The Cruiser That Got Shot by Its Own Fleet, Started a Revolution, and Became a Museum

October 21, 1904. The Russian 2nd Pacific Squadron was sailing through the North Sea on its way to fight Japan. The voyage was 18,000 miles. The officers were exhausted and paranoid. Intelligence reports — almost certainly fabricated — claimed Japanese torpedo boats were operating in European waters.

Then lookouts spotted small vessels in the dark off Dogger Bank. The battleships opened fire.

The targets were British fishing trawlers from Hull.

Aurora was sailing ahead of the main squadron. The battleships behind her couldn’t tell the difference between a Russian cruiser and a Japanese torpedo boat. She took several hits from her own fleet. The ship’s chaplain was killed. At least two sailors were wounded.

The trawler Crane was sunk. Two British fishermen died. Six more were wounded.

Britain was furious. The Royal Navy mobilized its Channel Fleet and Home Fleet. War between Russia and Britain suddenly seemed possible — over a fishing incident. The crisis went to an international tribunal at The Hague, which ruled Russia was at fault. Russia paid 65,000 pounds in compensation.

The squadron sailed on.
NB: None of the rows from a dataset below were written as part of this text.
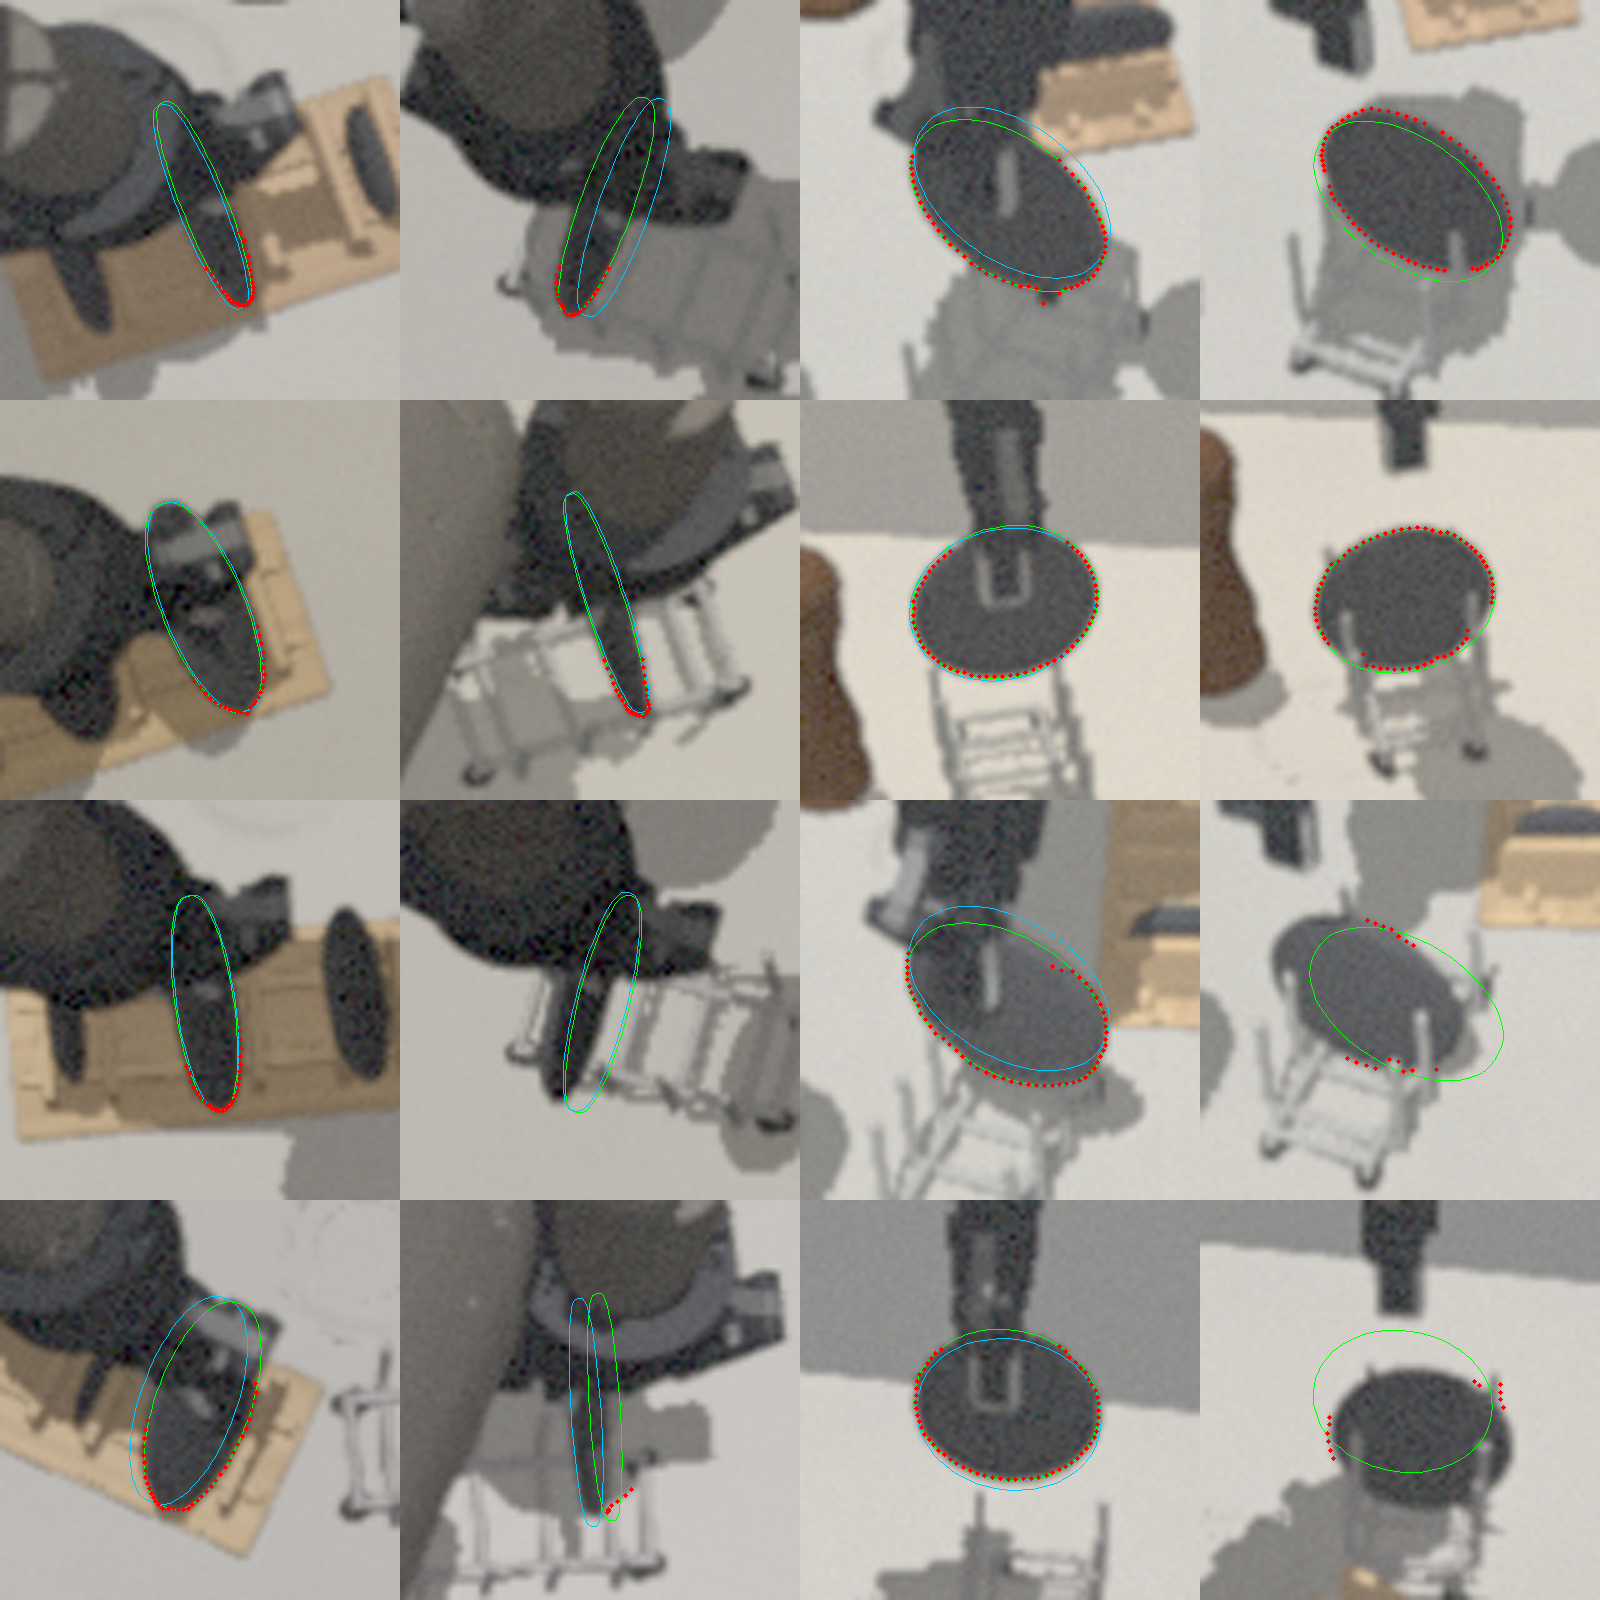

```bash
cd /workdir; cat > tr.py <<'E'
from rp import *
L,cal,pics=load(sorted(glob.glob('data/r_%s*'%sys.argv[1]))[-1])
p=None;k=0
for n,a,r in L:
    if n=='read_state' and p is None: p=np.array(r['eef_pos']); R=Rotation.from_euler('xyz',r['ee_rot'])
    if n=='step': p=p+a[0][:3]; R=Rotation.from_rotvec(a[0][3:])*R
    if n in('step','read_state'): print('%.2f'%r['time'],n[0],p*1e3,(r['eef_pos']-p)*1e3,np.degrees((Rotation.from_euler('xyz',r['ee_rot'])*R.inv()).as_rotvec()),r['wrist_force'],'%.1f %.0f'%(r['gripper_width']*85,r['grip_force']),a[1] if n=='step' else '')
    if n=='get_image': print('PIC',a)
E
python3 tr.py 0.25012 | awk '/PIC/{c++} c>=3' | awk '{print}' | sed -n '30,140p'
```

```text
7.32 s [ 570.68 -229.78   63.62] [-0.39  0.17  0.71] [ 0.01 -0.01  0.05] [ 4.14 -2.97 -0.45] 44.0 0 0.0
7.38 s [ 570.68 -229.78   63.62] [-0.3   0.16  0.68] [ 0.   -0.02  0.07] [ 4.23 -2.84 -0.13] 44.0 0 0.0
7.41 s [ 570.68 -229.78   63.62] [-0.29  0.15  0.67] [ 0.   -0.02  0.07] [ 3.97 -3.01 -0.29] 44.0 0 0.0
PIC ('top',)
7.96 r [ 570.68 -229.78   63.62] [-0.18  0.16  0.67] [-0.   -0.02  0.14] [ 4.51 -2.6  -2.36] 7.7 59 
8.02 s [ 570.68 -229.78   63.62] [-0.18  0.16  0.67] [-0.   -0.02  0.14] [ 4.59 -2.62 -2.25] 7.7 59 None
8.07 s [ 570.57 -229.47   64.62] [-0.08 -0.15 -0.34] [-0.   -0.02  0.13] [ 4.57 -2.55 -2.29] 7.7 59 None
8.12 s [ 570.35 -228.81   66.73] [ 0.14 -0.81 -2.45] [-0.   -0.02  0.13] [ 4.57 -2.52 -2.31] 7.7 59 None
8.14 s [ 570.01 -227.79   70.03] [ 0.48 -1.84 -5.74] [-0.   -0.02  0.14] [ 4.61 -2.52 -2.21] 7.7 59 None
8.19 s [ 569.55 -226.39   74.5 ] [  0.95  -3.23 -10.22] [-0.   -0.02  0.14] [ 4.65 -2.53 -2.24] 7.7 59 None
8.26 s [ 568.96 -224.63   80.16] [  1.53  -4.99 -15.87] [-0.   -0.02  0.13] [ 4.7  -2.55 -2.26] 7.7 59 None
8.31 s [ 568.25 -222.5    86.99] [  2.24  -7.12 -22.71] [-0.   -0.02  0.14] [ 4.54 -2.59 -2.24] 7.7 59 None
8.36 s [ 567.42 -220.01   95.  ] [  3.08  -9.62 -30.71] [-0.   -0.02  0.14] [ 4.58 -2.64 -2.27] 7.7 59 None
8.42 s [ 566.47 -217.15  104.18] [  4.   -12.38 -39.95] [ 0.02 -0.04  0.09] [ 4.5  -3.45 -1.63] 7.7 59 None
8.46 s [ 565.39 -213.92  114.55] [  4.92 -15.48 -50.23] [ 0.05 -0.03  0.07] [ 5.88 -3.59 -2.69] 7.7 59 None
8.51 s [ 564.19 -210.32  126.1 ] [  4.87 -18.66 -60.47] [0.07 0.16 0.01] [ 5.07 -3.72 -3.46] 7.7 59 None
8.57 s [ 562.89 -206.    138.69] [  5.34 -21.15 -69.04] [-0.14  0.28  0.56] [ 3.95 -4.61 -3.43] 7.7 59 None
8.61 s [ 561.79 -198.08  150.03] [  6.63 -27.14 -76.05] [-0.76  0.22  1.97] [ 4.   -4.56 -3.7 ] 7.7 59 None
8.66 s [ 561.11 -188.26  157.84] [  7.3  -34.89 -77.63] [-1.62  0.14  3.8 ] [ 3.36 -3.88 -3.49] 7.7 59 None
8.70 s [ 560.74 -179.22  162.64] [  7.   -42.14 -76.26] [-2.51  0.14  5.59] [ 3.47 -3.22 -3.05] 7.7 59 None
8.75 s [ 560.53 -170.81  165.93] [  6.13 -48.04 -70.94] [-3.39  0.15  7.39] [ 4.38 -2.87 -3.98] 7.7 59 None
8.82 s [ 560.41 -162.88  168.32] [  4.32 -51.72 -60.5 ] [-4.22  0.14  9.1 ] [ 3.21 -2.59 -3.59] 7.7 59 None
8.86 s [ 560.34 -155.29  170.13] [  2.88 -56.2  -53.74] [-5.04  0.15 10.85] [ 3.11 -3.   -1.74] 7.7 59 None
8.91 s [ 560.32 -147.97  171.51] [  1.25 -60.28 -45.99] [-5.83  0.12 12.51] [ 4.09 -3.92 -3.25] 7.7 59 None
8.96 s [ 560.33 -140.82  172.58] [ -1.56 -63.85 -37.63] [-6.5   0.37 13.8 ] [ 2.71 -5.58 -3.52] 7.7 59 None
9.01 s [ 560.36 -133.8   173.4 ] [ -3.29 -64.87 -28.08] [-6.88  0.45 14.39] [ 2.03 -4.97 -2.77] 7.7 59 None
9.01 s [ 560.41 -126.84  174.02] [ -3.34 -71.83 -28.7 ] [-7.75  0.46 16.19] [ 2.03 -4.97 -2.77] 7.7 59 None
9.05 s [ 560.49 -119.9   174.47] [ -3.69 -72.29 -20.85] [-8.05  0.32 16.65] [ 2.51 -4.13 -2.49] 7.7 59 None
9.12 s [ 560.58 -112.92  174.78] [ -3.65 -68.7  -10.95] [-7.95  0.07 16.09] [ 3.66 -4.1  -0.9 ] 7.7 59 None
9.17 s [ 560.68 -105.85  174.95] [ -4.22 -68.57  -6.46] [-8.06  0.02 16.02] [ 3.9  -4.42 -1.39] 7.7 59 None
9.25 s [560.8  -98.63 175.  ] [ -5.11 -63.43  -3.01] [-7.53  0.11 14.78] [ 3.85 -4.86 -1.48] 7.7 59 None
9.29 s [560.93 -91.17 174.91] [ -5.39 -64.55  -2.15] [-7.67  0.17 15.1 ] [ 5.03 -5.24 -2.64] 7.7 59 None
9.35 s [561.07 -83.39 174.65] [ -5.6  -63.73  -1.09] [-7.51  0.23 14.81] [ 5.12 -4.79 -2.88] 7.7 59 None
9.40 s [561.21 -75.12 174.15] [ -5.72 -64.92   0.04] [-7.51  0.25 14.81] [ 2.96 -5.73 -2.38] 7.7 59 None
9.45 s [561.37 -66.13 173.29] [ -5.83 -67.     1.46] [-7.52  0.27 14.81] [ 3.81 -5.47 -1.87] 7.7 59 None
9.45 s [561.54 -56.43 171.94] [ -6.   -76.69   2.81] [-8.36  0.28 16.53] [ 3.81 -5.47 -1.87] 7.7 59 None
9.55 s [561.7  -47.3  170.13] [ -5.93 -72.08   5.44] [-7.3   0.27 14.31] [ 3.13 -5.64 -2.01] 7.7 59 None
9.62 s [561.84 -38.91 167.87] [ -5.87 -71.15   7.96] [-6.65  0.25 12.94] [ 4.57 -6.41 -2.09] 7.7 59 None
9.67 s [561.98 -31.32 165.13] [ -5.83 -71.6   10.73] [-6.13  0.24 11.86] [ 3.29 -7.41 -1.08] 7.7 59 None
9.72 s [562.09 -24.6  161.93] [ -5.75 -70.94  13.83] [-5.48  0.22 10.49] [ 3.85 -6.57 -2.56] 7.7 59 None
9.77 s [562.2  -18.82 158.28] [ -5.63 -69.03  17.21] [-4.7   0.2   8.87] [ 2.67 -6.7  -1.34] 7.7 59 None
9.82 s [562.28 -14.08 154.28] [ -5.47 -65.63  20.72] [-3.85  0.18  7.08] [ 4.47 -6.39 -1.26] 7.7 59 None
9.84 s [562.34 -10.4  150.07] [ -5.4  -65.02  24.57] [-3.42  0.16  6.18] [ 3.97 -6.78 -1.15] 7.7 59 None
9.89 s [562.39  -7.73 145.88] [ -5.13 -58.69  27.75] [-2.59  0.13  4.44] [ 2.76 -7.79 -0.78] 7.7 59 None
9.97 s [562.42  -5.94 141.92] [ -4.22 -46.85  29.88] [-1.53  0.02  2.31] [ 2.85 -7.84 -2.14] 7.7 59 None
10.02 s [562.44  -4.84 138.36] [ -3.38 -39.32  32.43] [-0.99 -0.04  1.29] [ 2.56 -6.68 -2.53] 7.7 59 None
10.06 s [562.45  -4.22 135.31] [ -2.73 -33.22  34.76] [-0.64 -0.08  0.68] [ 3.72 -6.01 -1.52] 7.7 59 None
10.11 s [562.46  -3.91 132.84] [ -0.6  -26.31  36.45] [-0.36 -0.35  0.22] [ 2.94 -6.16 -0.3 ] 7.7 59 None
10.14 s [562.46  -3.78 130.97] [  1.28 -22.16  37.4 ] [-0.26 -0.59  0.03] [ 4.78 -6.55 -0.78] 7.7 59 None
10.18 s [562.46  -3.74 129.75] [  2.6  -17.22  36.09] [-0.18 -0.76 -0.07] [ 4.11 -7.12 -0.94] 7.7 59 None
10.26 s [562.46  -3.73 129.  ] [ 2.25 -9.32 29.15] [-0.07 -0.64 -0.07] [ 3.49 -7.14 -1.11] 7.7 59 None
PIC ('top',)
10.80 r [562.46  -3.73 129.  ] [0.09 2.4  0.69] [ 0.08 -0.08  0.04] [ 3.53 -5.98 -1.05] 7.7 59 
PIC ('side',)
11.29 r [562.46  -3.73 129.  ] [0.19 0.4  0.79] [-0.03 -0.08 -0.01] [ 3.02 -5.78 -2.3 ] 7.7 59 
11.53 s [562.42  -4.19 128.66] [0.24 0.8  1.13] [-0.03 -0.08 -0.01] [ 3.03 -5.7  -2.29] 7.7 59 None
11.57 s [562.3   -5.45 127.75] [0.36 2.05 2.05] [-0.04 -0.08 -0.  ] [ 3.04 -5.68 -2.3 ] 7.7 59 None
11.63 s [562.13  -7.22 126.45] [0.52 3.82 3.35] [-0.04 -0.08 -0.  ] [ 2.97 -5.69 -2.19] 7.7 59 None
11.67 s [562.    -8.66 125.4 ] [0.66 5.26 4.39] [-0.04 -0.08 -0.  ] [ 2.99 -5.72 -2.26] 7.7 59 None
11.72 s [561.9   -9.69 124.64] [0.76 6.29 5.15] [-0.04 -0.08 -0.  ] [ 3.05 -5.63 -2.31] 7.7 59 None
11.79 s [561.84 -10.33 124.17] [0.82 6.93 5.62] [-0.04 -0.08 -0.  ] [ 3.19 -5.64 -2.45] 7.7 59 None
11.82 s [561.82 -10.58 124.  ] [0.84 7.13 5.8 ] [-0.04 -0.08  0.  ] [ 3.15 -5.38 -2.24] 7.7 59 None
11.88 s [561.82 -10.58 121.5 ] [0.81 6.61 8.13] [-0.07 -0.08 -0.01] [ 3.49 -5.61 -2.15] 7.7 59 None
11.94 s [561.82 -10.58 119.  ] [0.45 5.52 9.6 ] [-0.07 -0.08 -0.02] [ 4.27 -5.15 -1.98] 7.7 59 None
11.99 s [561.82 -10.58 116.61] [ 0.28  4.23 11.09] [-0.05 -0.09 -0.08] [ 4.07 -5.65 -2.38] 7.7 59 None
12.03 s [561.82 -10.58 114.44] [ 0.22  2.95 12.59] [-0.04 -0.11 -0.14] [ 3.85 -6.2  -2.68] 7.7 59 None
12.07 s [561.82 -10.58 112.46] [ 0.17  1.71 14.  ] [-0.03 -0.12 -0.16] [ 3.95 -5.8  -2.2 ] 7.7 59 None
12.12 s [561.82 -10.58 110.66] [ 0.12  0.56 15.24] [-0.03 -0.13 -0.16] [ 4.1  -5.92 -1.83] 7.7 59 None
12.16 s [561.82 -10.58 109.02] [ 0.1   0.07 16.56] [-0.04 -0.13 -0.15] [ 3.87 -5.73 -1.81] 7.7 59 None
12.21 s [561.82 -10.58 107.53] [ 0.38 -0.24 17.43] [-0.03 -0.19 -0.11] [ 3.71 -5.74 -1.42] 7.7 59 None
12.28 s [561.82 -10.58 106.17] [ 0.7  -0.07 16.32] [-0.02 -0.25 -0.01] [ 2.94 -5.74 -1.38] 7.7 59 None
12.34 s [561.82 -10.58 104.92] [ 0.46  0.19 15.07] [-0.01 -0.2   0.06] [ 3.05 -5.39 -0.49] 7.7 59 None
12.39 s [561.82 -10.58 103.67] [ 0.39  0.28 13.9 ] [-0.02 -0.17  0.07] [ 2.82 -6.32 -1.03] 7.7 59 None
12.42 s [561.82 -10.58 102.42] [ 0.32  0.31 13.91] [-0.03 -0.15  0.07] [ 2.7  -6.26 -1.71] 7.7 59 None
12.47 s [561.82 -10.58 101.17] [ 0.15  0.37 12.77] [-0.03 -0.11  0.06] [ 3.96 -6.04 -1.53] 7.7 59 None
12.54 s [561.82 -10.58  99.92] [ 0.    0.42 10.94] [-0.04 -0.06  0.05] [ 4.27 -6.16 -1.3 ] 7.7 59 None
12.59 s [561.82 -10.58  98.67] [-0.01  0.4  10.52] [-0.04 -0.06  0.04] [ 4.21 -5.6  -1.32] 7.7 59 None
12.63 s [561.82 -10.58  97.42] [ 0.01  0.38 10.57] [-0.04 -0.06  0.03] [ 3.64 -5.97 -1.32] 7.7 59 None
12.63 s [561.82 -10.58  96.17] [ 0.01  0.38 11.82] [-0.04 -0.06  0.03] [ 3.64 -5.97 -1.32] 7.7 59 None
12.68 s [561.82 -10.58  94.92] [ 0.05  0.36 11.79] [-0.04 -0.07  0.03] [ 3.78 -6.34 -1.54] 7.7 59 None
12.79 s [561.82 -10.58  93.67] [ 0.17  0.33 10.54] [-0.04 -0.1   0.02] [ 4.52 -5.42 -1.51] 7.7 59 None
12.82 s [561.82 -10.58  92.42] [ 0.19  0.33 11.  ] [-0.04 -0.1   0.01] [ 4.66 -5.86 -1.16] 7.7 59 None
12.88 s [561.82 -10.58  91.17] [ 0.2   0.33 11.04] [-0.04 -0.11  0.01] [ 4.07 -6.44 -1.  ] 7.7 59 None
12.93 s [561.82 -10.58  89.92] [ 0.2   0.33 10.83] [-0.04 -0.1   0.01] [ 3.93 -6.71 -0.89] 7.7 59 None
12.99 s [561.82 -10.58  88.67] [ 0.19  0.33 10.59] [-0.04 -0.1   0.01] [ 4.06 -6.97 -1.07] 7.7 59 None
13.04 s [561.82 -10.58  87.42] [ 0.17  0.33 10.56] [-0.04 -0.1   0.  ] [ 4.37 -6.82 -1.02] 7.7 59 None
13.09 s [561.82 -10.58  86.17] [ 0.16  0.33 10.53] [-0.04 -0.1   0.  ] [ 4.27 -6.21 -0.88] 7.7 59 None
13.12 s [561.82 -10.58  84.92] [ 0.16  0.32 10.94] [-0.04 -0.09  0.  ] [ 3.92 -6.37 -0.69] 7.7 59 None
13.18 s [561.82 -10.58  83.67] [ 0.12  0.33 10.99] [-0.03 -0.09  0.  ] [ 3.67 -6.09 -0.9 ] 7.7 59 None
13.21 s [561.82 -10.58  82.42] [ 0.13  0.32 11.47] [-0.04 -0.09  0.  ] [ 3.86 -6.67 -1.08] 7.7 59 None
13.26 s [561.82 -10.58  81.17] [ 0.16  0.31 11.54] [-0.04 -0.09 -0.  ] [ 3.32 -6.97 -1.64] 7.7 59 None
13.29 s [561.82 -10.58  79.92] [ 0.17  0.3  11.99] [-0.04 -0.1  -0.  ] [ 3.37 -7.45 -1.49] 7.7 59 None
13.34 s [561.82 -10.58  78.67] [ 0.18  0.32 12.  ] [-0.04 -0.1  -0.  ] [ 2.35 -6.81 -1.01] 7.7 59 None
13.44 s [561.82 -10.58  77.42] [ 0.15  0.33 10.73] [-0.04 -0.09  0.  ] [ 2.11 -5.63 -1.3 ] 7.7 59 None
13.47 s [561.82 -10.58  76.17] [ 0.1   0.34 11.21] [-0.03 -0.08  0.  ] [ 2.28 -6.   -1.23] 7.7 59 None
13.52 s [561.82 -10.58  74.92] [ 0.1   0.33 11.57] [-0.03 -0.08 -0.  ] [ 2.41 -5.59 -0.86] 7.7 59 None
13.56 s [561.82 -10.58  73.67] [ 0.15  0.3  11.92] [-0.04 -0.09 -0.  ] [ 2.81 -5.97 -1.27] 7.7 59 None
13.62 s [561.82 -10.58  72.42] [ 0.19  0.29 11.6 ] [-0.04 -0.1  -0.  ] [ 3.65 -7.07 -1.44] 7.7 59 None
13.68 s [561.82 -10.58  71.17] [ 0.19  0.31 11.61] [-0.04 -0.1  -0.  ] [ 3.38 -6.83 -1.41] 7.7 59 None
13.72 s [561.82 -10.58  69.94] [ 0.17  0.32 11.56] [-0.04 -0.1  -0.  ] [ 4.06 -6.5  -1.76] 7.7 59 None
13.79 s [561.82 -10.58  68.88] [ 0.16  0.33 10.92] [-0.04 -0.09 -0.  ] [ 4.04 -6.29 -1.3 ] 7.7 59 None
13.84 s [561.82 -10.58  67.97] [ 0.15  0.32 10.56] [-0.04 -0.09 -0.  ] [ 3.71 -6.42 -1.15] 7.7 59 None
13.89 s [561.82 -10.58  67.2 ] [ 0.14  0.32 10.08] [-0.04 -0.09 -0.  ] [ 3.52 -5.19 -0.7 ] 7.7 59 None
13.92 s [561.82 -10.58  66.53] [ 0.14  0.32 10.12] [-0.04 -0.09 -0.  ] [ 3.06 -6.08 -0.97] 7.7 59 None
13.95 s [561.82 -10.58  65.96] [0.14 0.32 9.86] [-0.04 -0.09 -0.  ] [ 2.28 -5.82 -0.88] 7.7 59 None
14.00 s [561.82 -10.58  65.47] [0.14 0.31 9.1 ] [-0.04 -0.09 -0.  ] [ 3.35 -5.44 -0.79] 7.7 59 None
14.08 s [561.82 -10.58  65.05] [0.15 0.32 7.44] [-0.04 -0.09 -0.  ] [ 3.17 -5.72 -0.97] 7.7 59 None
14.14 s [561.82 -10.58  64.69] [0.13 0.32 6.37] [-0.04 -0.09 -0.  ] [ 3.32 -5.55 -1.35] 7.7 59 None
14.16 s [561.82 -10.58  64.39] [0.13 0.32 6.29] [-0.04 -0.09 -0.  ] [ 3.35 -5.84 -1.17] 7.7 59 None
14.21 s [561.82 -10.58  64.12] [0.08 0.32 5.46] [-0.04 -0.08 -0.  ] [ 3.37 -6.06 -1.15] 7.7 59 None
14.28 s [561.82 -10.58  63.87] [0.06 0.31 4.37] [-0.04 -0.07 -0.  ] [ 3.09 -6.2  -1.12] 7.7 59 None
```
Seven months later, Aurora reached the Battle of Tsushima. Captain Yegoryev was killed by a shell fragment during the battle. The cruiser took around ten hits, with roughly eighty wounded. She broke away from the catastrophic Russian defeat and limped to Manila, where the Americans interned her until the war ended.

Aurora went home.

Thirteen years later, on the evening of October 25, 1917 (Old Style calendar), Aurora was moored on the Neva River in St. Petersburg. Her crew had sided with the Bolsheviks. At 9:40 PM, she fired a single blank round from her bow gun.

That was the signal. Red Guards and soldiers began the assault on the Winter Palace. The Provisional Government fell. Soviet historians turned that one blank shot into the founding myth of the revolution. The reality was less dramatic — the “storming” was more of a gradual walk-in — but the shot became iconic.

Aurora never left Russia again. She’s been a museum ship since 1957, permanently moored on the Bolshaya Nevka in St. Petersburg, near the Nakhimov Naval Academy. She underwent a full restoration from 2014 to 2016. She still flies the Russian naval ensign.

One ship. Friendly fire, Tsushima, a revolution, and a permanent address.